Parte do problema é que a aplicação da ética para um presidente e membros do Gabinete como Noem ocorre dentro do poder executivo.
“As agências reais responsáveis pela aplicação da lei – o Departamento de Justiça, o Gabinete do Procurador-Geral, o Gabinete de Ética Governamental – são todas dominadas por partidários de Trump”, diz Holman. “Não acreditamos que o próprio governo tenha qualquer tipo de responsabilidade porque dirige tudo. Ele dirige não apenas a Casa Branca, mas também as agências de ética que deveriam fazer cumprir as leis”.
Painter acrescenta que as disposições anticorrupção do Título 18 – semelhantes à Lei Hatch – “não se aplicam ao Presidente e ao Vice-Presidente. Também não se aplicam aos membros do Congresso que negociam ações enquanto votam projetos de lei, etc.
Ao longo da sua carreira, Painter obteve uma visão em primeira mão da insensibilidade às normas éticas que transcendiam a filiação partidária – uma erosão lenta que começou quase imediatamente depois do ex-presidente Jimmy Carter ter assinado a Lei de Ética no Governo de 1978, em resposta ao desastre causado pela presidência assolada por escândalos do presidente Richard Nixon.
“Nos quatro anos seguintes (o mandato de Trump), a administração Biden não estabeleceu realmente um padrão particularmente elevado no que diz respeito à ética. Foi melhor do que a primeira administração Trump, mas não tivemos o nosso momento Jimmy Carter em que dissemos: ‘Realmente precisamos de limpar tudo’”, diz Painter.
Usar canais federais para culpar os democratas pela paralisação do governo pode parecer uma preocupação trivial, mas reflecte todo o desrespeito sem precedentes do governo pelas normas éticas básicas – o que também resultou em parte dela ser propaganda financiada pelos contribuintes, mas também, como diz Holman, em Trump “literalmente colhendo pelo menos cerca de 3,4 mil milhões de dólares em lucro pessoal” ao violar “o espírito” do Título 18.
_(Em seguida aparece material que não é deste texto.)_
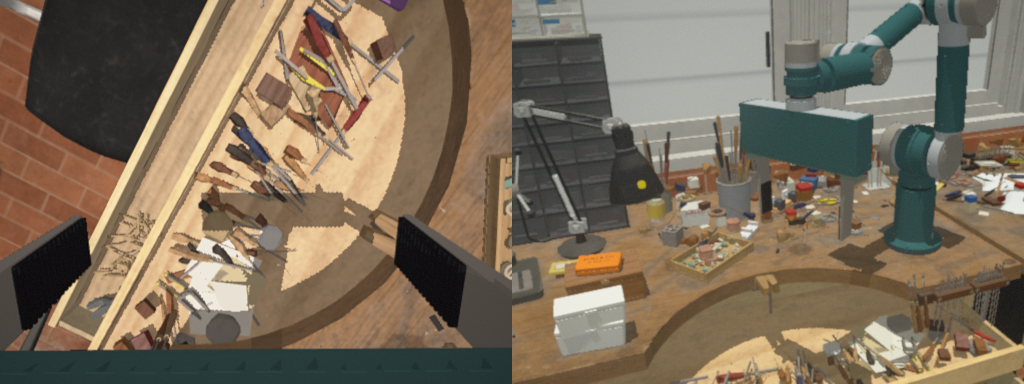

E se o homem que está no topo vê as leis do país e os padrões do seu cargo como insignificantes, porque é que os seus conselheiros e secretários deveriam manter-se em padrões mais elevados? A única solução real para a corrupção governamental está nas mãos do legislativo.
“Pagar dinheiro para obter acesso a funcionários do governo pode não ser um crime ao abrigo do nosso direito penal, tal como interpretado pelo Supremo Tribunal dos EUA, mas cumpre a definição constitucional de suborno”, observa Painter, salientando que os redactores, cansados dos seus homólogos ingleses, incluíram extensa linguagem anti-corrupção nos documentos fundadores – e providenciaram tais questões através de impeachment.
“O Congresso não está fazendo seu trabalho”, acrescentou.